Ours is a de facto two party system. The two major parties are famously considered to be “big tents,” a reference to the range of people, ideas, classes and values crowded into each.
Realignments occur when the range of ideas being accommodated in either party becomes too broad. When pursuit of the minimum tolerable demands of one coalition partner conflict with pursuit of the minimum tolerable demands of another.
My mental image is of two somewhat bulky people trying to stay dry under a one person umbrella, inevitably someone gets crowded out into the rain. Democrats are feeling this conflict now.
Who gets pushed toward the other party are not the extremes. Rather it is those in the middle, those who already share some views of the other party.

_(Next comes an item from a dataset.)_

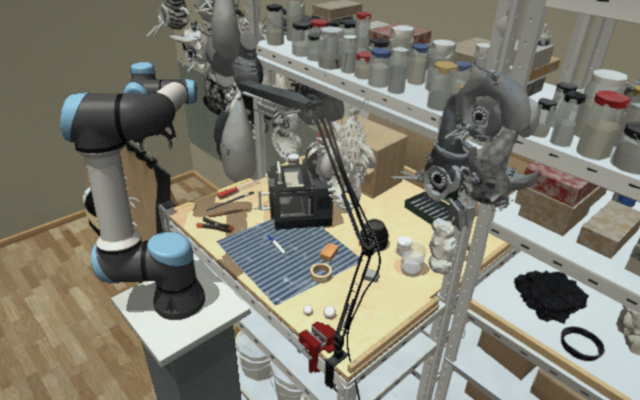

One of the D’s major coalition partners, the Greens, demand party policy discouraging the use of fossil fuels - coal, oil, and gas. Another traditional D coalition partner, the working class, finds this is escalating their cost of living faster than their wages are rising. Buttigieg telling people who can barely afford a used Honda to buy an electric Tesla feels as elitist as Marie Antoinette suggesting cake as a substitute for bread.

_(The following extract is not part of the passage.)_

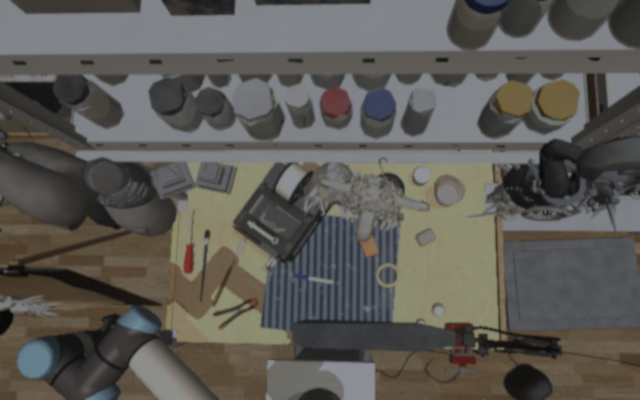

As noted yesterday, Democrats meeting the environmental and social demands of the now-dominant leftist alumni coalition is conflicting with pursuing the economic and social needs of their traditional non-college coalition. As a result, the latter are migrating to the Republican tent where more of their needs can be accommodated.
N.B., Trump in 2016 was much less the initiator of this process than he was a beneficiary who saw it happening and was welcoming.